The Iraqi people and government are grateful that we eliminated their brutal dictator. They are capable of running their own government and building a democracy. It won’t look like ours; nor should it. But in order for them to succeed, we must not withdraw our troops before the Iraqis are ready to stand on their own.
If that sounds strangely familiar, it should. It's Bush's policy as well.

The fact that Younge cites both Cindy “pull ‘em out” Sheehan and Paul “must not withdraw” Hackett as evidence of the mainstream attraction of the left just shows how incoherent the anti-war" left is. Its agenda is little more than the single connecting thread of Bush hatred.

Younge closes with this lament.
We [on the left] wield political influence; we lack legislative power.
Such wishful thinking. One must wonder how Younge has managed to measure this alleged political influence in the absence of a show of legislative power. In a democracy, doesn't the one manifest itself in the other? With thinking like this, it is no wonder that Younge's left is leaderless.

2 Comments:

Anonymous Anonymous said...

I read the Gary Younge article on Monday during a flight and I had a different thought.
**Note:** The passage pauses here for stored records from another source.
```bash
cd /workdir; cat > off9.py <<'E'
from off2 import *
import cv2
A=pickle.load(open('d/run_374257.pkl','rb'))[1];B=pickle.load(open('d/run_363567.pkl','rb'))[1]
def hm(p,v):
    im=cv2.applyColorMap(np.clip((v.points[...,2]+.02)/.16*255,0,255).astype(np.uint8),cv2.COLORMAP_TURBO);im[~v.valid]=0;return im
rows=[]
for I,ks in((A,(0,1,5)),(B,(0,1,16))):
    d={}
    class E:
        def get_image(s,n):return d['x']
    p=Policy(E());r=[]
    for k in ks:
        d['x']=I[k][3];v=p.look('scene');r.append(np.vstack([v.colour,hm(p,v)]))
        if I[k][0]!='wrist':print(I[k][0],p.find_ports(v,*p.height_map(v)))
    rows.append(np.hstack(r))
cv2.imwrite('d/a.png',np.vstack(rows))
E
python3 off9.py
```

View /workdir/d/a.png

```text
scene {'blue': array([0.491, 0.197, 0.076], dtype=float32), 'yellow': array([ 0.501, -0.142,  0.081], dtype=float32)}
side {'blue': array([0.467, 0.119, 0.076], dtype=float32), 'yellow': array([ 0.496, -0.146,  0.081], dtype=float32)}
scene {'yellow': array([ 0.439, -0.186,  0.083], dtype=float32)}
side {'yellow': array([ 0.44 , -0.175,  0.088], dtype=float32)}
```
First of all, although aware of the story of Rosa Parks, I did not know that she was a keen supporter of Malcolm X, who never fully embraced King's strategy of non-violence. Gary comments that In a bid to render the account more palatable and popular, the personal takes precedence over the political. As a result the story may reach a wider audience; but by the time they receive it, the agendas and the issues involved have often become distorted - to the detriment of both the individual and the movement.
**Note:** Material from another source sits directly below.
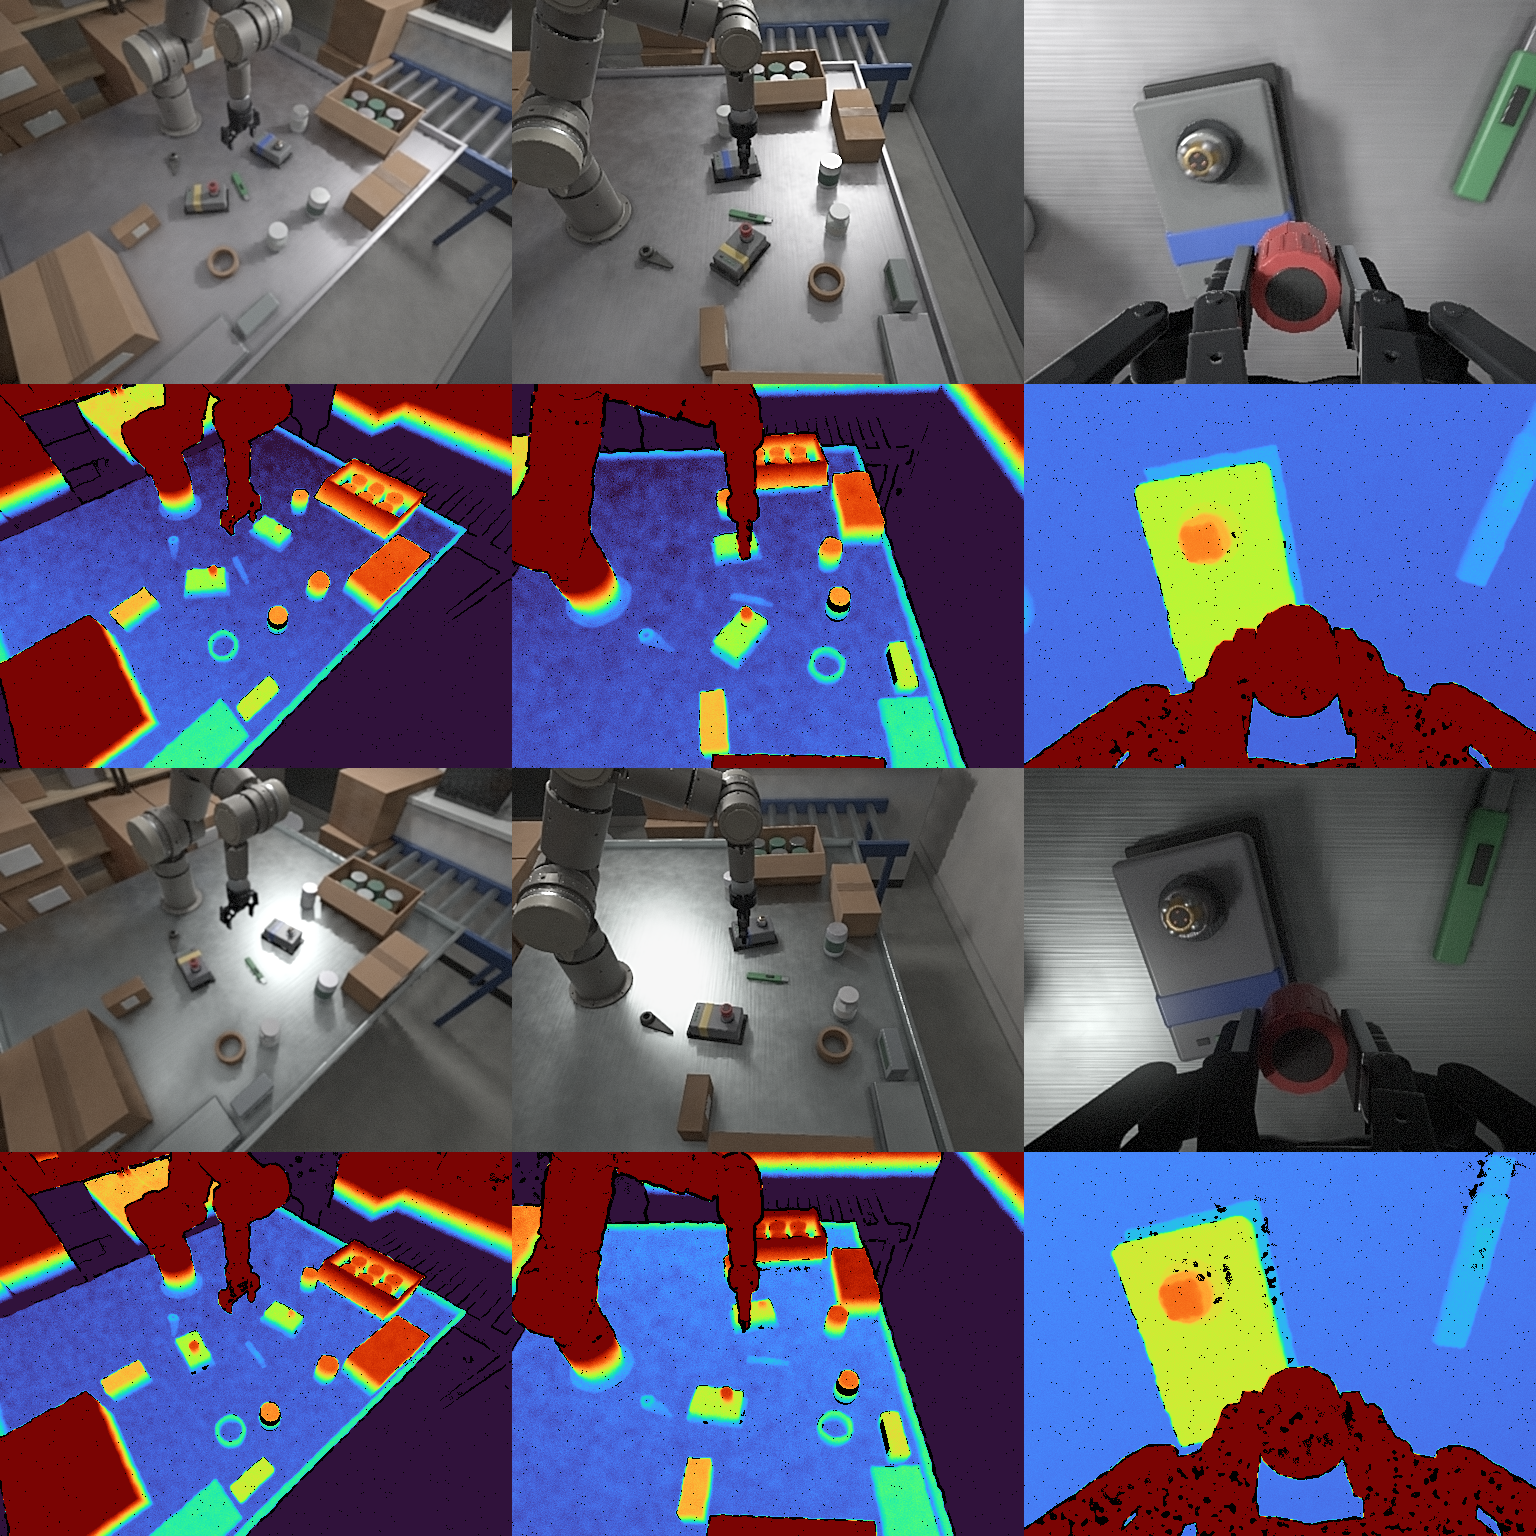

In other words Gary thinks that something was lost when the true radical nature of Rosa Parks was hidden and instead she was instead portrayed as a poor, tired seamstress. By extension the same is true when Sheehan is presented as merely Everymother.

This is a bizarre line of thought. Surely, by presenting Rosa Parks as every-women, it became possible for ordinary American citizens to empathise with both her predicament and her non-violent protest. At the time, Malcolm X was one of the leading figures within the separatist Nation Of Islam. If it had been widely know that Rosa had a long history of radical agitation and was a supporter of an organisation, which was associated with political violence, would that empathy had been possible? I sincerely doubt it. King’s movement eclipsed the Nation of Islam precisely because it's supporters recognised that no progress would be made under such an extreme agenda.
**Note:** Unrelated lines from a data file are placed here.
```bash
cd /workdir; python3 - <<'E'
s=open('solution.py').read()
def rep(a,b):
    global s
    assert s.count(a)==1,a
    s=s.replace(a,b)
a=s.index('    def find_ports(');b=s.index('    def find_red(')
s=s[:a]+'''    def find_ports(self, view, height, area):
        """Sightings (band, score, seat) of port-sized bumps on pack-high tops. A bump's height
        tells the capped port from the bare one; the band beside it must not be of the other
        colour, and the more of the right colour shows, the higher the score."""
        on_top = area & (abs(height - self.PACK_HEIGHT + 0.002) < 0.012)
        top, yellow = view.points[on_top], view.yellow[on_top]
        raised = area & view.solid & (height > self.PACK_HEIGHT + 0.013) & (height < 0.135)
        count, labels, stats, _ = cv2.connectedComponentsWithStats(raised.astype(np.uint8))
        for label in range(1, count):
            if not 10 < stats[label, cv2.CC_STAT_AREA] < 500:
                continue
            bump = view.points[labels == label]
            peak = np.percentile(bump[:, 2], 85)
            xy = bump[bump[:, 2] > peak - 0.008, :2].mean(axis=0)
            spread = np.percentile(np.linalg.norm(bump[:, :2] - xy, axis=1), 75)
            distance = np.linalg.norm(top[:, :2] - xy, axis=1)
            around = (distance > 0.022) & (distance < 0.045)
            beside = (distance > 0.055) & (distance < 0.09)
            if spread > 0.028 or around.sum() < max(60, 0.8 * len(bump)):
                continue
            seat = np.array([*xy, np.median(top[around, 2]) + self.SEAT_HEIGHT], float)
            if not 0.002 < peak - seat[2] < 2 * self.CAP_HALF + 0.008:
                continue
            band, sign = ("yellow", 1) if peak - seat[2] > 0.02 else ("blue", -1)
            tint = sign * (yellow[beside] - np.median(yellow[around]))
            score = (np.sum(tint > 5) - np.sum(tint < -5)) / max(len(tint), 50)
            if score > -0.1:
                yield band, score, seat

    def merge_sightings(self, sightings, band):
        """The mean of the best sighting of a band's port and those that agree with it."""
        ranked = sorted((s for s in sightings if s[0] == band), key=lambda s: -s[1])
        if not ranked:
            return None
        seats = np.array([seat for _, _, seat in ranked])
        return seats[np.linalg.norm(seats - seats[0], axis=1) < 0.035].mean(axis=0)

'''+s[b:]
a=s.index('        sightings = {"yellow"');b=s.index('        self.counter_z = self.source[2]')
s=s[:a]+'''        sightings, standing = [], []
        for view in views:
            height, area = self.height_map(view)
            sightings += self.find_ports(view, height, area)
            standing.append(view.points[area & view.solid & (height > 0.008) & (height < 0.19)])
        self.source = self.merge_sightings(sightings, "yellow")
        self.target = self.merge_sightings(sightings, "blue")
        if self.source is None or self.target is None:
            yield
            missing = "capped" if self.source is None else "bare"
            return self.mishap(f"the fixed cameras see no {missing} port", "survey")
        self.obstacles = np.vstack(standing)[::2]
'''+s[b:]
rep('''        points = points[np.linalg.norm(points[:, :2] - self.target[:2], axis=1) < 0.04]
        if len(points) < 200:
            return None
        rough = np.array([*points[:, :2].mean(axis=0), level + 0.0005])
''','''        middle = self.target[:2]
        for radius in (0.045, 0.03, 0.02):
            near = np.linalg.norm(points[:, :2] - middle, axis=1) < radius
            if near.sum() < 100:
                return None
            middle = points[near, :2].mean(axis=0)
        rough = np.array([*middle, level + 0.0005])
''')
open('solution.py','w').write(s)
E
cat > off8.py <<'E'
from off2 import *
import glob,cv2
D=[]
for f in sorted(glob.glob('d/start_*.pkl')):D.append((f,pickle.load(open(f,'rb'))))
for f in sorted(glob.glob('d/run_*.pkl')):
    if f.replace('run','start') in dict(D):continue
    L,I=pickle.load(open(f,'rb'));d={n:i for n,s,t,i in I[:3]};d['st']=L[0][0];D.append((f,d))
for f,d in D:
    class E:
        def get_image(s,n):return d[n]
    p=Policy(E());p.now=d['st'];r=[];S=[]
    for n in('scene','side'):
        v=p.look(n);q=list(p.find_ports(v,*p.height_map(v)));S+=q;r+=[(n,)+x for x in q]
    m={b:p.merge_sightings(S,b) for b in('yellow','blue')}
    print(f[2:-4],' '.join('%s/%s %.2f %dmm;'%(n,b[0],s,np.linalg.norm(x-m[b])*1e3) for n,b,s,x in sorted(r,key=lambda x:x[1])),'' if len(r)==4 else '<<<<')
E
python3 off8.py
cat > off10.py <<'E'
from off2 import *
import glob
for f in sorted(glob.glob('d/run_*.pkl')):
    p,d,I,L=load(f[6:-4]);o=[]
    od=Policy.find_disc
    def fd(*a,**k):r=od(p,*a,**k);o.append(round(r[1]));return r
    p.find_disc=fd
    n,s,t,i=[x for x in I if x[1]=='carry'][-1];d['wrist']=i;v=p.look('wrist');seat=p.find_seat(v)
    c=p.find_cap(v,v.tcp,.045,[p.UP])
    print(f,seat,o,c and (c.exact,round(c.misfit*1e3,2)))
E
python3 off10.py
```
If we follow Gary’s logic, then he ought to be glad if Sheehan’s radical history and utterances are put firmly in the public arena. However, the mainstream left is not promoting this and is instead focusing on the supposedly inferior Everymother aspect. The truth is being revealed by the blogosphere. Some critics on the right may indeed have made nasty comments but the ones I have read have focused attention upon Sheehan’s own words and revealed her past activism.

The net effect is that Sheehan’s true radical nature IS being exposed to public gaze but not by a left who frankly, would rather it was kept in the dark.

If Gary truly believes his thoughts about Rosa Parks, he ought be cheering for Hitchens!

12:28 PM  
Blogger ScottC said...

Johnm,

You are correct. I did allude to this point briefly, pointing out the contradiction between his belief that Sheehan has been detrimental to "the movement" while at the same time asserting that she has become the sole voice for a cause that has heretofore lacked one.

But you've fleshed it out even more. One does wonder, if Younge wants Sheehan's radicalism to be more widely known, why he so mischaracterizes Hitchens' critique of her.